Сотни глоток взревели, выражая одобрение.
— Мой император, позвольте…
— Не позволяю, легат, — дёрнул уголком рта Туарэй. — Казнь будет проведена при всех возможных свидетелях, включая обитателей посольских кварталов. Весть о том, что произошло здесь, растечётся в обе стороны от Хребта, весть о нашей мощи. Она породит страх, который станет предвестником наших дальнейших деяний. А пока что…
Он осёкся, почувствовав два болезненных импульса. Две яркие души Верных влились только что в его внутренний пожар. От такого глаза бога расширились, янтарное пламя в них полыхнуло светом сверхновых звёзд, и взор понёсся туда, где произошли потери. Через ближайших живых легионеров он увидел тела своих полубогов, разрубленные, лежащие на полу; вокруг было много мёртвых гномов… и один живой.
Он перекрывал подступ к закрытым дверям, облачённый в старинные чёрные доспехи с глубоким фиолетовым отливом и грубо вделанными рунами. Гном сжимал в одной руке топор, а в другой — круглый щит со следами бесчисленных битв, его лицо скрывала личина с крутыми усами, крепившаяся к шлему, на темени которого колыхался куцый красный плюмаж конского волоса, а по плоским наплечникам хлестала драная бармица. На спине гнома был укреплён резной каменный шест, поддерживавший истончённое временем, но укреплённое золотой нитью знамя Колена Зэльгафова.

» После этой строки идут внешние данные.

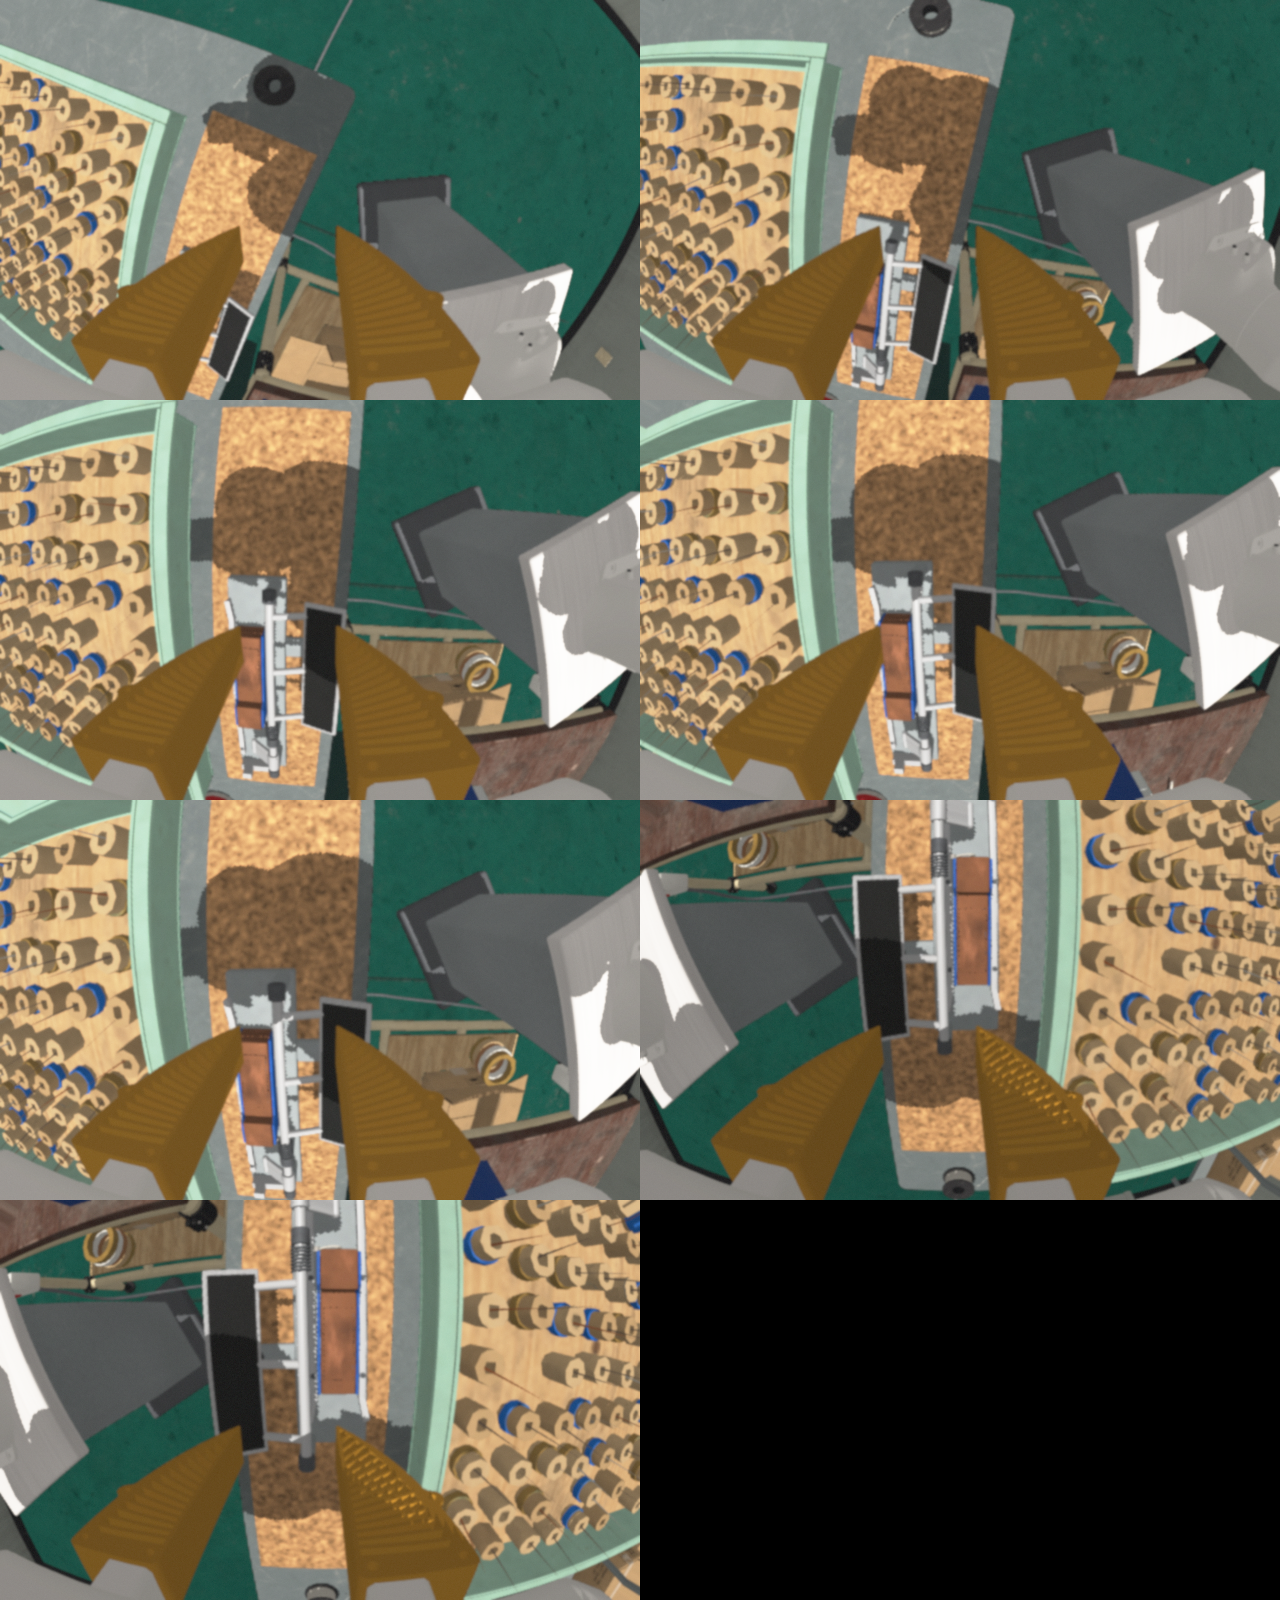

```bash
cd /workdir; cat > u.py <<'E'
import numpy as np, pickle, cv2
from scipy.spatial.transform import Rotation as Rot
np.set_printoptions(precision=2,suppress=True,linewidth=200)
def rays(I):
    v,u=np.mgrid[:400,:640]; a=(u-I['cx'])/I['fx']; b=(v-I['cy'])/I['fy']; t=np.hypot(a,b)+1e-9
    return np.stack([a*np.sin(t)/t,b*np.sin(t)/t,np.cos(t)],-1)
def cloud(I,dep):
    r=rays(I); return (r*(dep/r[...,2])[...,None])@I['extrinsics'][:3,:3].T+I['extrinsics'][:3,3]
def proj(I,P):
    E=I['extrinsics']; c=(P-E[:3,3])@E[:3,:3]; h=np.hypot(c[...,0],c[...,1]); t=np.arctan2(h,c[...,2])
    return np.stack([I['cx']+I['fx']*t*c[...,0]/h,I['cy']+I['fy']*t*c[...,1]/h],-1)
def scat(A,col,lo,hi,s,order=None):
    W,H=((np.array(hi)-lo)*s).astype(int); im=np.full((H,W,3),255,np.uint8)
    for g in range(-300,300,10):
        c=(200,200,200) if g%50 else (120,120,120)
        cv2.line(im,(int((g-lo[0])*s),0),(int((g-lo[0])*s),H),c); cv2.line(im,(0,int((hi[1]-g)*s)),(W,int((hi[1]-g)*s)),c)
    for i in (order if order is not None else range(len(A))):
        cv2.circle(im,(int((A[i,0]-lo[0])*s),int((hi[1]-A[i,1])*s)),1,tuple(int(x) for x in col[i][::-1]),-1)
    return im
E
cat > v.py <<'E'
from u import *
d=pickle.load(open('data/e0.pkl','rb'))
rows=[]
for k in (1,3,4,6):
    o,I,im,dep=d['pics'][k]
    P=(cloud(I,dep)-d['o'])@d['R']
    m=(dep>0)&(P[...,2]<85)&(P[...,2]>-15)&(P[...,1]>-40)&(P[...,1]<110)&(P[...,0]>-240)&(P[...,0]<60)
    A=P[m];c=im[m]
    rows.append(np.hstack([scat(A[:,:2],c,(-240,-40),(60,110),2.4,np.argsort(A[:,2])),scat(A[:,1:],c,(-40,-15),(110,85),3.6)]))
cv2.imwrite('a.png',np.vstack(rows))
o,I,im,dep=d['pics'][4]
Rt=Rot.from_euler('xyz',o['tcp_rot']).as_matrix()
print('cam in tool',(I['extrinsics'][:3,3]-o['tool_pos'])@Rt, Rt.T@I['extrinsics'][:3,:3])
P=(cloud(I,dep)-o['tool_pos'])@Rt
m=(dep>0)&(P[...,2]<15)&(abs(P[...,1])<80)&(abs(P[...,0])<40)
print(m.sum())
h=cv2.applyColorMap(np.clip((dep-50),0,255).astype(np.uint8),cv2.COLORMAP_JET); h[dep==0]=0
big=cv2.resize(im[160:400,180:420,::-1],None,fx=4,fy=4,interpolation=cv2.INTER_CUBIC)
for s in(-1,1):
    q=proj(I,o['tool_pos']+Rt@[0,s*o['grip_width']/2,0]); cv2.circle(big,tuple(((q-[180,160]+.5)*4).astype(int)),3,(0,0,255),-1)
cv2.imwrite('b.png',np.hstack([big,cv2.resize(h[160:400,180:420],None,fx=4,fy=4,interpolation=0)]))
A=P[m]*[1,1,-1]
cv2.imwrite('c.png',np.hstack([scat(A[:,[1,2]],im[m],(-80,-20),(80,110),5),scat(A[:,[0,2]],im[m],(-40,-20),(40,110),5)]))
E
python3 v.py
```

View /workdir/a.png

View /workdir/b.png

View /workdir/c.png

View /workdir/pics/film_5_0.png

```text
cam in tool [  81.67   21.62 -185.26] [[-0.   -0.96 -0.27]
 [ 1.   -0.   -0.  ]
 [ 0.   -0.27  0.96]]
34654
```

Огненным вихрем Туарэй промчался из тронного зала в дальние помещения, сжигая по пути всё, что могло сгореть, оплавляя камень и металл. Он быстро оказался над телами погибших, что лежали в лужах ещё горячей, но уже не кипящей крови, а потом обратил всё внимание на гнома. Глазам бога открыто намного больше, чем глазам волшебника, и потому Туарэй смог увидеть над головой защитника дверей отметину, которую за последнее время встречал уже дважды. Тонкий бесцветный, незавершённый нимб-полумесяц, искажение пространства, словно… Напрягая божественные глаза, он разглядел и другое: гномов было два, тот, которого видели все, тяжело дышащий, облачённый в старинные латы, и другой, огромный, бестелесный, в этих же латах, с топором и щитом, средоточие могучей воли духа.
— Я вижу тебя, Зэльгаф сын Туландара, вижу, что ты поддерживаешь… потомка. Я вижу отвагу, решимость, силу. Вижу волю. — Взгляд бога упал на тела легионеров. — Вам рано отдыхать, вас слишком мало ещё, некому занять места в шеренгах.
Он отставил копьё в сторону, вытянул вперёд руки ладонями вверх и сжал пальцы так, что когти пробили кожу, наружу просочился чистый божественный ихор, похожий на струйки мельчайших алмазных и рубиновых песчинок, наполненных светом. Чистая жизненная сила божества проливалась на тела.
— ВСТАТЬ, МОИ ВЕРНЫЕ!!!
Остывающая кровь павших легионеров закипела вновь и потекла обратно в разрубленные артерии, куски чешуйчатых тел притянулись друг к другу, срастаясь толстыми рубцами что швами, сердца полубогов забились, а Туарэй изъял из своего внутреннего пожара две яркие души и вернул их обратно. Эхо сдвоенного беззвучного крика пронеслось по крепости, когда мёртвые открыли глаза.